Geological dating refers to the process by which the age of geological materials is determined. Radiometric dating, which involves measuring the decay of radioactive isotopes, is a primary method for dating rocks and minerals.
Radioisotopes, like uranium-238, are compared to their decay products (such as lead-206) to deduce the age of rocks. This process is essential because it lets scientists piece together the history of the Earth and other planetary bodies, such as the Moon. For example, by measuring the decay of uranium and comparing it to the amount of lead in a sample, scientists can calculate how long the decay process has been occurring, providing an age for the rock.
Additionally, this process unveils information about Earth's formation, the evolution of its landscape, and significant events in its history. The ability to date rocks accurately is crucial for constructing the timeline of natural processes and planetary evolution.

Moon Rocks Analysis

Moon rocks provide invaluable information about the history of the Moon, and indirectly, the Earth. They were brought back by astronauts during NASA's Apollo missions, allowing scientists to study rocks that are billions of years old. They are often analyzed using radiometric dating techniques, especially uranium-lead dating.

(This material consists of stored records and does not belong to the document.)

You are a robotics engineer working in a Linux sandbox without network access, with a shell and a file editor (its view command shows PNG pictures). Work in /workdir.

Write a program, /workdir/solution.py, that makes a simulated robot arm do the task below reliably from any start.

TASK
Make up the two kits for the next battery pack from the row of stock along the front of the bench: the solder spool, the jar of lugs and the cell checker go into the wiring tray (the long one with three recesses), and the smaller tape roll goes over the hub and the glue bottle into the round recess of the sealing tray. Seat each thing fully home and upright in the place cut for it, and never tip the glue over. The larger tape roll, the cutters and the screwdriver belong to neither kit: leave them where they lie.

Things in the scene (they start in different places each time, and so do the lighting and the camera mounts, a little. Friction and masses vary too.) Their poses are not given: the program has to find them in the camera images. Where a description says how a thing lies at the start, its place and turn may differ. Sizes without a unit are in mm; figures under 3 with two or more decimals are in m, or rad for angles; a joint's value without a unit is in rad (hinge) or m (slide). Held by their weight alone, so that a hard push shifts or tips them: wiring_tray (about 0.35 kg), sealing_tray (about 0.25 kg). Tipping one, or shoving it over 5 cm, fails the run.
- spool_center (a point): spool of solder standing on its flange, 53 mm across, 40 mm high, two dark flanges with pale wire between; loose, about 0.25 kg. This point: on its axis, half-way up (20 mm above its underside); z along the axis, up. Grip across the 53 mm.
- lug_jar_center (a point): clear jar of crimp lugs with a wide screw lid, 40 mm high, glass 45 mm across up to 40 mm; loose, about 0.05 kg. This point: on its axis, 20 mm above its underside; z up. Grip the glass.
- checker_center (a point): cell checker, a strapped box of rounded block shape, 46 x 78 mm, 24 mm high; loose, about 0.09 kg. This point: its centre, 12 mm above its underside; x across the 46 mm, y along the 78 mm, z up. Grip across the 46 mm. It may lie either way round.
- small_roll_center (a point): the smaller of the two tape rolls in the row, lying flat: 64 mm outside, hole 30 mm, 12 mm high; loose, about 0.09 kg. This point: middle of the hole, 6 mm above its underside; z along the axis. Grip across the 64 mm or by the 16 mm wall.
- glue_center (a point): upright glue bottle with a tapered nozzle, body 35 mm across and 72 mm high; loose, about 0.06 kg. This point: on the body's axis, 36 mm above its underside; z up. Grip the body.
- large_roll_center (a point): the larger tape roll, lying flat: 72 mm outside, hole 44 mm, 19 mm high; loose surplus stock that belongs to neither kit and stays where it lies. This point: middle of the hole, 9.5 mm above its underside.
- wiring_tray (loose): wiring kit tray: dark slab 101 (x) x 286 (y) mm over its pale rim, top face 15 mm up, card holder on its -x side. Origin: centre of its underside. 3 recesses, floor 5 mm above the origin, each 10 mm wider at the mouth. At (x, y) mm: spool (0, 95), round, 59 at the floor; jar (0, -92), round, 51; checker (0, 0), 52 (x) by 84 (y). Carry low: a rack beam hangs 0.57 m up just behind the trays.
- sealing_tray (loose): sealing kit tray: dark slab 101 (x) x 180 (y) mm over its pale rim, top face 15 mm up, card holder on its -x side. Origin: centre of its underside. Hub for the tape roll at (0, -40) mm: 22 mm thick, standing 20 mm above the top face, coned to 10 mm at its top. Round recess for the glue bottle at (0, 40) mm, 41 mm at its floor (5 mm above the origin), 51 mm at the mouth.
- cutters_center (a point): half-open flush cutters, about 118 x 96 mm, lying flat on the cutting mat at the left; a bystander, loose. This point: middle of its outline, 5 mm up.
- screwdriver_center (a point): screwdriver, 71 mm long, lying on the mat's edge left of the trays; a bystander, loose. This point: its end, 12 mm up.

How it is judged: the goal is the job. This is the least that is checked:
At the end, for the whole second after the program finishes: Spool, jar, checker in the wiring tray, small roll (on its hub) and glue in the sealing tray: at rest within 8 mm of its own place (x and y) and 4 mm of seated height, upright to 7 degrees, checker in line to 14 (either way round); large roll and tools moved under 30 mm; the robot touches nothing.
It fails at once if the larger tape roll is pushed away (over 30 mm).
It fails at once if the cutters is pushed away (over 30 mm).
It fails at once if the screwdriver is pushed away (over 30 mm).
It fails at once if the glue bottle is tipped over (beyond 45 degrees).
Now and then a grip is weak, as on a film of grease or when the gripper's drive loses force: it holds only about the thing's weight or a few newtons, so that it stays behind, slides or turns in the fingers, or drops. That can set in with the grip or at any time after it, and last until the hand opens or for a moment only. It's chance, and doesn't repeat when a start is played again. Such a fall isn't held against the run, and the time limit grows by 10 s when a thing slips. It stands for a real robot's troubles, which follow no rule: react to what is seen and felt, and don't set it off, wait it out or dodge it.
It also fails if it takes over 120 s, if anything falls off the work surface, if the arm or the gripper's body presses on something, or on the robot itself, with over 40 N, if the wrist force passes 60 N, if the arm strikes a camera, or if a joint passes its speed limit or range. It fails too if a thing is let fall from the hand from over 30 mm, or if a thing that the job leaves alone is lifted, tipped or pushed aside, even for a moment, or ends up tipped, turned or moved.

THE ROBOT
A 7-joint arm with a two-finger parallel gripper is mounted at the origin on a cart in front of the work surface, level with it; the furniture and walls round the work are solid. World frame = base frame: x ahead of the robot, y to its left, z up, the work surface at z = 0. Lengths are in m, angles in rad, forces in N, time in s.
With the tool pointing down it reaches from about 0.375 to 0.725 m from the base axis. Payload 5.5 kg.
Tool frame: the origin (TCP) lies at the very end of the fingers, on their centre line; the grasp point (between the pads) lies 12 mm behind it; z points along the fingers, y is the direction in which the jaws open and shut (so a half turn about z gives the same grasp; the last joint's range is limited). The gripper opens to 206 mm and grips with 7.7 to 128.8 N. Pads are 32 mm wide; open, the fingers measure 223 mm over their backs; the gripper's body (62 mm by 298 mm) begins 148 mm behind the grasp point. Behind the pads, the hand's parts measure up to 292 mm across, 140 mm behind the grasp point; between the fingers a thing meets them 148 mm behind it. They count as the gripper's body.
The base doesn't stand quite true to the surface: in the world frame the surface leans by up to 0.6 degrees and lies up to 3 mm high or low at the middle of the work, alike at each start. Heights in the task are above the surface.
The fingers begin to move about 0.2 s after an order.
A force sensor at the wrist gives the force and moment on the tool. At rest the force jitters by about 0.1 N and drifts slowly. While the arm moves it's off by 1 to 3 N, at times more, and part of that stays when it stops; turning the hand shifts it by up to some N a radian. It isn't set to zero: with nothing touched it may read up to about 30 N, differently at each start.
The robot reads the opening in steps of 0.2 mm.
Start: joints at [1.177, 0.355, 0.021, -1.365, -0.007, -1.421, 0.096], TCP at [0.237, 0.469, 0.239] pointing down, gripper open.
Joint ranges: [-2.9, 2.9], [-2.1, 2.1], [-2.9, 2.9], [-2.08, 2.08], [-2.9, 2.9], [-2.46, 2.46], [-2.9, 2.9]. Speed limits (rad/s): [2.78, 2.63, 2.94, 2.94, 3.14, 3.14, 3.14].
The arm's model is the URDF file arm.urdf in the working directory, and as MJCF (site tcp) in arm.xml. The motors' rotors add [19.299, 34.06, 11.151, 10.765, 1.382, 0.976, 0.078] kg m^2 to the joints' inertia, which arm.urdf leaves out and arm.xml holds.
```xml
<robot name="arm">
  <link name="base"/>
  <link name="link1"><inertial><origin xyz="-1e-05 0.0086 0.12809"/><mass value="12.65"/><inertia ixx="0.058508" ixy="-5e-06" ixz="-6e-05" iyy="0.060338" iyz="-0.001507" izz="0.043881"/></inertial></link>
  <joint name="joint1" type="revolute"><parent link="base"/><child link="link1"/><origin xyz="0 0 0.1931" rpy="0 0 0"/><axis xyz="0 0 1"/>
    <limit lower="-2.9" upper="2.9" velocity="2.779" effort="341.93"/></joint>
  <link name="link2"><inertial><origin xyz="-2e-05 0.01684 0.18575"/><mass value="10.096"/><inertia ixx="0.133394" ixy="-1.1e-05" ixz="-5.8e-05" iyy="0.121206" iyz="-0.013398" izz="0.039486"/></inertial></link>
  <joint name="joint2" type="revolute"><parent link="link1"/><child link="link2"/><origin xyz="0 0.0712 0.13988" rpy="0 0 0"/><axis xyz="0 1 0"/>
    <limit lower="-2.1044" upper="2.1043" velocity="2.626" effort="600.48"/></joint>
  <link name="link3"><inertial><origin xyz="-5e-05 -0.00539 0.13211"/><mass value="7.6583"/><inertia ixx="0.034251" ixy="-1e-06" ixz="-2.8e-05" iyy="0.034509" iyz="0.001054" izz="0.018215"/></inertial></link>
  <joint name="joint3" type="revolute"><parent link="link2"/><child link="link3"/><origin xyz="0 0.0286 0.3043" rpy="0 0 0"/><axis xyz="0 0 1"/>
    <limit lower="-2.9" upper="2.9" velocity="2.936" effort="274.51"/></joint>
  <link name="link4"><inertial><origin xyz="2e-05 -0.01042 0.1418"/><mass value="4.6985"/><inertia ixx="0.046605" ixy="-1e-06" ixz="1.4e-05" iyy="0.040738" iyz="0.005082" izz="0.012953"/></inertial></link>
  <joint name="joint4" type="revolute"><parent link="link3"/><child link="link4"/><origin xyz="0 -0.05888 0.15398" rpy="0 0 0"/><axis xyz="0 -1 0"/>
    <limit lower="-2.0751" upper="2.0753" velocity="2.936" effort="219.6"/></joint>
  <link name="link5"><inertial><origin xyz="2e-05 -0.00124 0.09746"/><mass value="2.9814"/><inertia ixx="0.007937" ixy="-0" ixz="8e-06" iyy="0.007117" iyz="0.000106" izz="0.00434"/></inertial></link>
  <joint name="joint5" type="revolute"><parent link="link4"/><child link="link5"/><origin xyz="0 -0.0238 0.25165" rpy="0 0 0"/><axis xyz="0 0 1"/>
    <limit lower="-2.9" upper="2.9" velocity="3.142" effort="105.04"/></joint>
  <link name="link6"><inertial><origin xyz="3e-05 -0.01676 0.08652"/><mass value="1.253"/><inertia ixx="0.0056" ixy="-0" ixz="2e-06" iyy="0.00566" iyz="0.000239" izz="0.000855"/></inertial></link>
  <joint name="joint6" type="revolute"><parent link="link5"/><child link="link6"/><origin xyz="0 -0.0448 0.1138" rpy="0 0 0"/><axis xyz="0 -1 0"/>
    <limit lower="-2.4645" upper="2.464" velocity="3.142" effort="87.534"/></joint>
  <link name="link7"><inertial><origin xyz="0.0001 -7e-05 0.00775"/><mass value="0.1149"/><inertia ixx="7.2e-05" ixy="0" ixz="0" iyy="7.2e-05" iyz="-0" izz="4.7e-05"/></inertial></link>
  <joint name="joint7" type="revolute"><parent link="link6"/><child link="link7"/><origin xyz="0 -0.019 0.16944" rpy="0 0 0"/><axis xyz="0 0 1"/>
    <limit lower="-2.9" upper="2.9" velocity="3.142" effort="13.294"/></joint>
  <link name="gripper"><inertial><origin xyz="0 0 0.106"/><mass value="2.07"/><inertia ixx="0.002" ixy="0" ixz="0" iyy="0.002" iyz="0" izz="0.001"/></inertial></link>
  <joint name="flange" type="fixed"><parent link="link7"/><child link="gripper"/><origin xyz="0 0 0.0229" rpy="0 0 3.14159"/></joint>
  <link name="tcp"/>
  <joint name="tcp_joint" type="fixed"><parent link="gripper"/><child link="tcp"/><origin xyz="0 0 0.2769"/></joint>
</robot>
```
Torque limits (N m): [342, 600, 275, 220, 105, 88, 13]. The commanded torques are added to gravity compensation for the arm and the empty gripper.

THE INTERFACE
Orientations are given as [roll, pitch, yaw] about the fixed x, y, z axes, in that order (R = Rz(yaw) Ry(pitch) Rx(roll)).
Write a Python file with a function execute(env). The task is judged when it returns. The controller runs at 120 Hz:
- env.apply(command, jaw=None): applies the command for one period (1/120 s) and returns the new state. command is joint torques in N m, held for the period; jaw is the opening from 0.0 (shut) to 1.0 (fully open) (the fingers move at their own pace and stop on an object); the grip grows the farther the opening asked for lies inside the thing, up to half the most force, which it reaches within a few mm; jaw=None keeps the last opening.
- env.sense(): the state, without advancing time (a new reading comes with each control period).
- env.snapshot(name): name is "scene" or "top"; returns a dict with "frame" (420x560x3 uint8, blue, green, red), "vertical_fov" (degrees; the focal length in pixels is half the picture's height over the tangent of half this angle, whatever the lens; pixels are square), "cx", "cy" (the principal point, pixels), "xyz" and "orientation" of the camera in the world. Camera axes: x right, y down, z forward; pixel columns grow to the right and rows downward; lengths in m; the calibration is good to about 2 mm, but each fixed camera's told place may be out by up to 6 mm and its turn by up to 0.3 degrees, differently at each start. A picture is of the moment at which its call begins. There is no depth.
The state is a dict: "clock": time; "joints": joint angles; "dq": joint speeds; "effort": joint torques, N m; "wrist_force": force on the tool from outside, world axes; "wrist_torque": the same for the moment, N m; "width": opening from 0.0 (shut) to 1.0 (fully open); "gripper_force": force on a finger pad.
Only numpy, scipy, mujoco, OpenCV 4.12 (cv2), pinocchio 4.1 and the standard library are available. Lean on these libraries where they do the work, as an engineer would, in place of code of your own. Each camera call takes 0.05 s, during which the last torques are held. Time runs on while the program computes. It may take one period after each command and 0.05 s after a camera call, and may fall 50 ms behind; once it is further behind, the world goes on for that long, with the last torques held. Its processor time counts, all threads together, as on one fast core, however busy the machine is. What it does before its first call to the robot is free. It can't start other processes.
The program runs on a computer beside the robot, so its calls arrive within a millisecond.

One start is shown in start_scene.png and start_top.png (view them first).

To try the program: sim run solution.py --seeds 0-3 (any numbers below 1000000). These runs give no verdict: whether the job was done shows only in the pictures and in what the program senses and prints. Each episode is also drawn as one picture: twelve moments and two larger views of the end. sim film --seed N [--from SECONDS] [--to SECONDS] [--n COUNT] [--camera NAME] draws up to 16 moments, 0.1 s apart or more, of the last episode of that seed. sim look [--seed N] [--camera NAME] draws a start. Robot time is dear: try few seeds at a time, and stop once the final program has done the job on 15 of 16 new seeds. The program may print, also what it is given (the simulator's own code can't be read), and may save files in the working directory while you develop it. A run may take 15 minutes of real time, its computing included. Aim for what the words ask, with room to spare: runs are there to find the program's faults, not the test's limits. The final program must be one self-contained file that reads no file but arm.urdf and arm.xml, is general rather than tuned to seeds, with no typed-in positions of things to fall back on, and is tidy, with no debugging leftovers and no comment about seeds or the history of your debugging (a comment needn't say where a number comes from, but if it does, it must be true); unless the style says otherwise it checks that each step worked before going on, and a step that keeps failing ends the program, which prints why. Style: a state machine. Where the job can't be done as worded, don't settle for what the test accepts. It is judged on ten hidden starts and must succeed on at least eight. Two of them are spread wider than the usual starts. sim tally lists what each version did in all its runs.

The analysis of moon rocks enables scientists to determine the age of these rocks and, therefore, events in the Moon's past, such as volcanic activity and the formation of its surface. Differences in the amounts of uranium and lead isotopes between samples can reveal not only the age of the rocks but also offer insights into the Moon's geological history.
For instance, in the exercise provided, rocks from the lunar highlands and lunar maria have been dated utilizing uranium-238 decay analysis. The conclusion drawn from comparing their ages showcases the ancient volcanic activity and surface formation processes that shaped the Moon. Understanding these timelines aids in elucidating the broader history of our solar system.